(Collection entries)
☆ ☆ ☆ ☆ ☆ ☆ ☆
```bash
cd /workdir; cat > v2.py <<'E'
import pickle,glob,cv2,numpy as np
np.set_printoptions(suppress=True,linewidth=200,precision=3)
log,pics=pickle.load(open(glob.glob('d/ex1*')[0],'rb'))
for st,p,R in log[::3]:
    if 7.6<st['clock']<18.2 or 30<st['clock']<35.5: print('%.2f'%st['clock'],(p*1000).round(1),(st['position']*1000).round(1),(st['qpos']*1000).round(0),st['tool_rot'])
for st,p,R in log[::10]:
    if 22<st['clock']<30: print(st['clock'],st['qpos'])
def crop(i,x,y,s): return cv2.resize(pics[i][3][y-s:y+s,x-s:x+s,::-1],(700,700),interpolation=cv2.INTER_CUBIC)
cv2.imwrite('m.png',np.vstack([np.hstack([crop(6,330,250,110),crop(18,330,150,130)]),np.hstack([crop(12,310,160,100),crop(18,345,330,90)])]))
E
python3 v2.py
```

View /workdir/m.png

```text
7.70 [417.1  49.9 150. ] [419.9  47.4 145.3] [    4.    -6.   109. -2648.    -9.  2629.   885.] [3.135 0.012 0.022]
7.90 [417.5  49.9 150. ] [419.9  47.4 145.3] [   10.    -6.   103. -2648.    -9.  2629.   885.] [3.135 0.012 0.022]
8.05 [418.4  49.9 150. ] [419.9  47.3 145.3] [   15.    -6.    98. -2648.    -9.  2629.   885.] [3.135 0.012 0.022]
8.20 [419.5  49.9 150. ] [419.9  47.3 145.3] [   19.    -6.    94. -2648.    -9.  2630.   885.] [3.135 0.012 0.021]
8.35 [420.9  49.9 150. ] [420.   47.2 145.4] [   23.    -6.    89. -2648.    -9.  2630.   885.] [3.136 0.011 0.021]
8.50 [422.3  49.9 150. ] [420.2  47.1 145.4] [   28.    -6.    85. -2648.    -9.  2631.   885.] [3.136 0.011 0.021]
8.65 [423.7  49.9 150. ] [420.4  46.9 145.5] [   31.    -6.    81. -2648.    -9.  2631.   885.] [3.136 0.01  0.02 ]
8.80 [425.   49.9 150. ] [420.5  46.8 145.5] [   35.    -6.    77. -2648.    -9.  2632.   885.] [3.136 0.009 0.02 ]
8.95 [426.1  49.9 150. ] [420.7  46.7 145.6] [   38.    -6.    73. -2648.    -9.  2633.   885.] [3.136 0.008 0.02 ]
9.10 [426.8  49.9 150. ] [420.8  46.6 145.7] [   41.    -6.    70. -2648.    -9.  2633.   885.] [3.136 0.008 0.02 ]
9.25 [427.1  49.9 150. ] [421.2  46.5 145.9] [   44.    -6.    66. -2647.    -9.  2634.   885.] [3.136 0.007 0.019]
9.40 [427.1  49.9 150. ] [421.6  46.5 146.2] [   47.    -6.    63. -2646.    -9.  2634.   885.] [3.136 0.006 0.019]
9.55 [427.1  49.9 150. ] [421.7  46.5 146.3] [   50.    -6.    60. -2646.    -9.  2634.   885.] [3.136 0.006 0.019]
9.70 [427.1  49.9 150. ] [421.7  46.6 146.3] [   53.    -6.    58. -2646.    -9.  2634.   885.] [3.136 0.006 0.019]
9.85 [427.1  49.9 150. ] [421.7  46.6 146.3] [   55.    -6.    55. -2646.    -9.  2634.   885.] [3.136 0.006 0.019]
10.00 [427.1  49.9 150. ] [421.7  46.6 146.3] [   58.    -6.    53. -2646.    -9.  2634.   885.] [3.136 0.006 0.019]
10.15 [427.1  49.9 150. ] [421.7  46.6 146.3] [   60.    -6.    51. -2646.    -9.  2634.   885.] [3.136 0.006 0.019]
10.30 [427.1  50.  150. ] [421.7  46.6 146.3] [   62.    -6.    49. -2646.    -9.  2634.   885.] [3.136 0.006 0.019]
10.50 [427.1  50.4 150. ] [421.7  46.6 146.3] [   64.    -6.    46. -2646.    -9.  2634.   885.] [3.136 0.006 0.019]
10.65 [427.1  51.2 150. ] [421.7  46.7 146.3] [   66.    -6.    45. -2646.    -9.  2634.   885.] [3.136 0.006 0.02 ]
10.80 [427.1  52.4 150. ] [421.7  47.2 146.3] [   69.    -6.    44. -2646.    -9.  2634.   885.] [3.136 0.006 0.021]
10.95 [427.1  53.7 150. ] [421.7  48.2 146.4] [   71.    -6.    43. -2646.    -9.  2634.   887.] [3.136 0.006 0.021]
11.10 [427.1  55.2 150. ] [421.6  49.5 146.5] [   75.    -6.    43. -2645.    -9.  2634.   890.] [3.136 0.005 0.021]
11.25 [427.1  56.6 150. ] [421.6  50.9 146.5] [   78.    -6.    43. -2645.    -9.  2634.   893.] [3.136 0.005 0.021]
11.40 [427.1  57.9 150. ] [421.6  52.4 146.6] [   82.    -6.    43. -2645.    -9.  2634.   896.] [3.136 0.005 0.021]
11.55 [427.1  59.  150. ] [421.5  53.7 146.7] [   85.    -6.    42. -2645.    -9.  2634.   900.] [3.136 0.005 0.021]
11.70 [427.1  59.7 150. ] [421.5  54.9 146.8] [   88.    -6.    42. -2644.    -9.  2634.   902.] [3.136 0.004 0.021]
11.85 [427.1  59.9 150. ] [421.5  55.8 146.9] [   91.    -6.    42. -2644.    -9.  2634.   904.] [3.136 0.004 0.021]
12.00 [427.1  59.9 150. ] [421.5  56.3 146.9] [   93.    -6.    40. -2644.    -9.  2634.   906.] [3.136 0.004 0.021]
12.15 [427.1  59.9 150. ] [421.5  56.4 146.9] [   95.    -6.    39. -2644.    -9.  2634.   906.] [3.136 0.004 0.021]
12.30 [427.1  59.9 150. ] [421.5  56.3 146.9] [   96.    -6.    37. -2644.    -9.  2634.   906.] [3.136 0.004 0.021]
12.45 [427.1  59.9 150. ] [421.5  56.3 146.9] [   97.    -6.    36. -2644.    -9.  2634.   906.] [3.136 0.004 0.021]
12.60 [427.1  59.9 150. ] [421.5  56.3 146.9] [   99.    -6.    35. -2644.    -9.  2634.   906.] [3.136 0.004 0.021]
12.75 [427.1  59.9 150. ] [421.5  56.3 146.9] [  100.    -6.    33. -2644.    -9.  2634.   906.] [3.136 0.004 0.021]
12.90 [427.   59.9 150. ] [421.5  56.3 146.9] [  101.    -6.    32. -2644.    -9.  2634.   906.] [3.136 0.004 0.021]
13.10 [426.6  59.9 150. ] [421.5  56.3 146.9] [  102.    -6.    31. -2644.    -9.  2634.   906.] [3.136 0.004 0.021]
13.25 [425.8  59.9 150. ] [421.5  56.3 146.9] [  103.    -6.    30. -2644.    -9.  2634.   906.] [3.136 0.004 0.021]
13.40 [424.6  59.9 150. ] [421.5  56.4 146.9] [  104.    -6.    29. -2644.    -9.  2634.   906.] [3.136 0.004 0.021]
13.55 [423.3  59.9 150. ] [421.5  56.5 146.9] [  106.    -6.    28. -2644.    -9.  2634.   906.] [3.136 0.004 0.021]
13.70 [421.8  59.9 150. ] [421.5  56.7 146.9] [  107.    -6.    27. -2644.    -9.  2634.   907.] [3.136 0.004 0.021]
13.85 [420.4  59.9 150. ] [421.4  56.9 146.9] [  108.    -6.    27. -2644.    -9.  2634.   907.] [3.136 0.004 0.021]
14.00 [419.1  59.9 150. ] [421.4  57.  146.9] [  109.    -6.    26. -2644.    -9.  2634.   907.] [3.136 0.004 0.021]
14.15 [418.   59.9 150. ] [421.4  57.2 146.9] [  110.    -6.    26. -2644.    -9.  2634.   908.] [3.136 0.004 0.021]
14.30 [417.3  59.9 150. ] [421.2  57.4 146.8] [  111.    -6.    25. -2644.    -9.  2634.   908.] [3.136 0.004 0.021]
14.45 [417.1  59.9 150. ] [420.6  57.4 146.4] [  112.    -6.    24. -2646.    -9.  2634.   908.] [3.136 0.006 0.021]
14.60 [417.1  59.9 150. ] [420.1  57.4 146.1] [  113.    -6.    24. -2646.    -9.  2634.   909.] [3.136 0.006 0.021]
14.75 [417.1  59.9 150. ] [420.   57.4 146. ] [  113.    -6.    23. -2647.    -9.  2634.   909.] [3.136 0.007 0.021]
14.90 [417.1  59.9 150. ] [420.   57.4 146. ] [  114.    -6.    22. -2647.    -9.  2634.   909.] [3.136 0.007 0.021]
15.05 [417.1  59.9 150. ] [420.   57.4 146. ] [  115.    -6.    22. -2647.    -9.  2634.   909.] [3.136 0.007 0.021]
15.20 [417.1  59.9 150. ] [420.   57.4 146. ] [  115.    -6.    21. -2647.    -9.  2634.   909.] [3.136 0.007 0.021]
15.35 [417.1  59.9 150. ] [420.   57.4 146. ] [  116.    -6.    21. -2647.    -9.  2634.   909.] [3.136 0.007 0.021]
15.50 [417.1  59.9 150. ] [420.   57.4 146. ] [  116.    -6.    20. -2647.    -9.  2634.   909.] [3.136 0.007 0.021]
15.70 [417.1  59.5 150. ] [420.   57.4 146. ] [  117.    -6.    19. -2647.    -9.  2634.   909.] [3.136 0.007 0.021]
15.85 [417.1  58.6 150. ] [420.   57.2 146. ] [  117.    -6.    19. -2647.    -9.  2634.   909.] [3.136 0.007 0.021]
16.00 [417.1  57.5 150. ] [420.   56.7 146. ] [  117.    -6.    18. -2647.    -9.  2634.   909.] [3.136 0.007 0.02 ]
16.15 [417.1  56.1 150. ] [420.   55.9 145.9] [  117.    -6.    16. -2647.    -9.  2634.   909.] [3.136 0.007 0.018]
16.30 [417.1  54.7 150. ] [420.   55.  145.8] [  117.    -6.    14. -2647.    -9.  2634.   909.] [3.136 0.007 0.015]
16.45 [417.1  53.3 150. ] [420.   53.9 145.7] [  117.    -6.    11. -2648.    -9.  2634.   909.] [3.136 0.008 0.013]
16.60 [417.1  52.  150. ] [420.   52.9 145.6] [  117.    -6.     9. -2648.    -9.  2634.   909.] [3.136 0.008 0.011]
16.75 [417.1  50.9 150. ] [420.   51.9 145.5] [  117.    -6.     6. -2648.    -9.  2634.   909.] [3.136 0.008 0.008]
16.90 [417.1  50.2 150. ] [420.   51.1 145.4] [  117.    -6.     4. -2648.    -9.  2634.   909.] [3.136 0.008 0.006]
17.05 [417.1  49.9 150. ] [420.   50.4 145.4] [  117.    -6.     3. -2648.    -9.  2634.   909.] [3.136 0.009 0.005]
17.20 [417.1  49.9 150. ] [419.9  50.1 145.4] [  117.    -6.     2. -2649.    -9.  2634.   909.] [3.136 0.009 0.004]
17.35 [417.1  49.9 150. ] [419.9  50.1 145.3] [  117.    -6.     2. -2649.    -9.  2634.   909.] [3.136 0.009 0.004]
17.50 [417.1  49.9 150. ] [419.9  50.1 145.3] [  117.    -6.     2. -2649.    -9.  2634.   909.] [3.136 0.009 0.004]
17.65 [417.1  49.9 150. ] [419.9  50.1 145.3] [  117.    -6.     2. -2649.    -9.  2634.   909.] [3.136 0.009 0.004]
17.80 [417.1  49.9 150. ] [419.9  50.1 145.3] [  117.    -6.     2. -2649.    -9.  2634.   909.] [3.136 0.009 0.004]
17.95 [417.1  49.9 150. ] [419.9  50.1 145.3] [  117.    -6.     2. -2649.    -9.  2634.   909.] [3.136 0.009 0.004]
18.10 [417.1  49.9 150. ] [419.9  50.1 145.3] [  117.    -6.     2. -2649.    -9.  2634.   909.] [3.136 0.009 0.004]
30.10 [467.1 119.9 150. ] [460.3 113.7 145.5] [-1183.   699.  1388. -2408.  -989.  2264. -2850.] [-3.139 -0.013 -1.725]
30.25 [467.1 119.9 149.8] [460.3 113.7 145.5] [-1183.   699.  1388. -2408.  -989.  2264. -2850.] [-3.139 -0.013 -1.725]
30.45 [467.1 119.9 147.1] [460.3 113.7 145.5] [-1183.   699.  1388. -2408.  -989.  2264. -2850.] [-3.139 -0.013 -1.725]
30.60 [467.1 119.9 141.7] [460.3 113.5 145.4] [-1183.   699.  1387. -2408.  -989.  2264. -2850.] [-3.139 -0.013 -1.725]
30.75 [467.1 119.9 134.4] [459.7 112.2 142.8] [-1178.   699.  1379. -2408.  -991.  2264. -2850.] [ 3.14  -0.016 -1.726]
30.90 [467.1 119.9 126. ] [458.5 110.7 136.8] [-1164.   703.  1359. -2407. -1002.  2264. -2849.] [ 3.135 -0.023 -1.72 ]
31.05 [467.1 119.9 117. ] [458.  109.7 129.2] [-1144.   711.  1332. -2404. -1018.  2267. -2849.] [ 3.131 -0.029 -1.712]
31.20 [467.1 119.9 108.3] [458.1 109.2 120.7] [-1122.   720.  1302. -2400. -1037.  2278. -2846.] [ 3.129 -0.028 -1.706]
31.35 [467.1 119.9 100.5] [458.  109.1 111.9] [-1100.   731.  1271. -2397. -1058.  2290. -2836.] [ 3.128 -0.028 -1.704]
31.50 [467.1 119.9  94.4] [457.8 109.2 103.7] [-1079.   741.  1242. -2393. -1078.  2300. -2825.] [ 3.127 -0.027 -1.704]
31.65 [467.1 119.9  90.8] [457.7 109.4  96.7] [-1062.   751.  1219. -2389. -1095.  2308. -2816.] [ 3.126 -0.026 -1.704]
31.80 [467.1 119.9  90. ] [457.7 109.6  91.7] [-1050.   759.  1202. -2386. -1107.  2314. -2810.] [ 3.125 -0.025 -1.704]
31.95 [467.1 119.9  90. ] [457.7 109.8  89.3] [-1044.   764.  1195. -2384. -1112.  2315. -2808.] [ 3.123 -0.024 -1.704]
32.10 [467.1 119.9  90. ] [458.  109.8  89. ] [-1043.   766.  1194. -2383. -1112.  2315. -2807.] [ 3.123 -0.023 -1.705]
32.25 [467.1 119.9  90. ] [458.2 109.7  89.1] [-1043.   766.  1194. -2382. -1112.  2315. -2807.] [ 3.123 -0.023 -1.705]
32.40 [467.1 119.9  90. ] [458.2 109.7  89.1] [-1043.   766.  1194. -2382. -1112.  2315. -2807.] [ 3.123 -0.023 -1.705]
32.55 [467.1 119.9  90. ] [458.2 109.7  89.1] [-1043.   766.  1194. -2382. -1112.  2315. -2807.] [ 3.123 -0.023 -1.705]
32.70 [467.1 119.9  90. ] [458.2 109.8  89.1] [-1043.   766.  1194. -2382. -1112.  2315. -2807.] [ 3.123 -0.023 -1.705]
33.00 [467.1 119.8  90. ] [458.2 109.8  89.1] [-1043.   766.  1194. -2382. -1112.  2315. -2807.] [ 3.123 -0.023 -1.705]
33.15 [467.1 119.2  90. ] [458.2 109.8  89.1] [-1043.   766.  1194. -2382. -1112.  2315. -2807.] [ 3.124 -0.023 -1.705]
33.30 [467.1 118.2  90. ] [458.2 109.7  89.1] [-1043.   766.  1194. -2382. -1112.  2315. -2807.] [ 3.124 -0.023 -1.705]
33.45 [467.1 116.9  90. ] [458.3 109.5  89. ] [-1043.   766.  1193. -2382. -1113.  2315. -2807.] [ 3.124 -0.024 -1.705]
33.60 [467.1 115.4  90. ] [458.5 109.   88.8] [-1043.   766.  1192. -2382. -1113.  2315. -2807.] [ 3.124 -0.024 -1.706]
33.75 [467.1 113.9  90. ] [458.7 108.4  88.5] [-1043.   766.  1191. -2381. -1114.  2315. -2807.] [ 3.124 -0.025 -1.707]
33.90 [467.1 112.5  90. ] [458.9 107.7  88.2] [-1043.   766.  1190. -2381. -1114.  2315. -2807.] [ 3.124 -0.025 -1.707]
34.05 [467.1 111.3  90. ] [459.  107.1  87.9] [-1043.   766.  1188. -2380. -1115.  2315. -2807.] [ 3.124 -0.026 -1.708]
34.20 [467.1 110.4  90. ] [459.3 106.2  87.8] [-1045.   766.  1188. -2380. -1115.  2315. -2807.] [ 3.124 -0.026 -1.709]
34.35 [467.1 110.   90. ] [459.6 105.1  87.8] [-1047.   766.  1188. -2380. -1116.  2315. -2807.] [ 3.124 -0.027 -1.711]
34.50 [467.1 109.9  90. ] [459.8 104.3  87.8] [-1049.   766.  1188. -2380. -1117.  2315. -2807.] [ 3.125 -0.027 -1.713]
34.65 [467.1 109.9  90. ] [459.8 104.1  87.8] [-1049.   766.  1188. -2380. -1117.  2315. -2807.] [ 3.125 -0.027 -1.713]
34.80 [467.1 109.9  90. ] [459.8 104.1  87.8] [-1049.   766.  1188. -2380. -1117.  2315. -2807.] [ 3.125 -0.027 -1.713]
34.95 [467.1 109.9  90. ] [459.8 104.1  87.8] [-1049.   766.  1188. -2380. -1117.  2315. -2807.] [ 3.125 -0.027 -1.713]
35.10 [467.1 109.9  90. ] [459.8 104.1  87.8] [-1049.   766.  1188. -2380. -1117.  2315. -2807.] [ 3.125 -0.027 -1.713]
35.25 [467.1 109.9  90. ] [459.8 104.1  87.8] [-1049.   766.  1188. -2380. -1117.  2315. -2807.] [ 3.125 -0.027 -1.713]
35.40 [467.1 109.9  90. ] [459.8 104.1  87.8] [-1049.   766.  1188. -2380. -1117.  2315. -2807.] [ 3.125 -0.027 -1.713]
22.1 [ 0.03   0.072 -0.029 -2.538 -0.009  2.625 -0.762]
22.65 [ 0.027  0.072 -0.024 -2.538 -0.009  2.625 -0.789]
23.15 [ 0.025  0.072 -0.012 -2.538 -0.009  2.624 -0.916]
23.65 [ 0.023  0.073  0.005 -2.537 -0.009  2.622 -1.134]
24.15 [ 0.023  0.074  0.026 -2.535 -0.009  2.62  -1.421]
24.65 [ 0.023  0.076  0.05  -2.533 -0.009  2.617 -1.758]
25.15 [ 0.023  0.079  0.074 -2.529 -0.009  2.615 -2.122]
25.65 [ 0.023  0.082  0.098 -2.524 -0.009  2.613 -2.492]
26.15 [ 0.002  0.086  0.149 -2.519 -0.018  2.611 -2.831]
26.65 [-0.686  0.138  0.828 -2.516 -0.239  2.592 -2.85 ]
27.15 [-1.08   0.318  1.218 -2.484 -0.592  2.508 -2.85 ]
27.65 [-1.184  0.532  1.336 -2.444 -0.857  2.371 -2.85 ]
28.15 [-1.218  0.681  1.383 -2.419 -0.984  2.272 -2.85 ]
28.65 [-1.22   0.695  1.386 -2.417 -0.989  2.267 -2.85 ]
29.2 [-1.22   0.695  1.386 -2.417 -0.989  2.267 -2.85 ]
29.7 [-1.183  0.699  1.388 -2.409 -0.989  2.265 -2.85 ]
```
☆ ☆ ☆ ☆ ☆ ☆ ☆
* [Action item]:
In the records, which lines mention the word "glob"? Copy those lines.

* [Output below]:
import pickle,glob,cv2,numpy as np
log,pics=pickle.load(open(glob.glob('d/ex1*')[0],'rb'))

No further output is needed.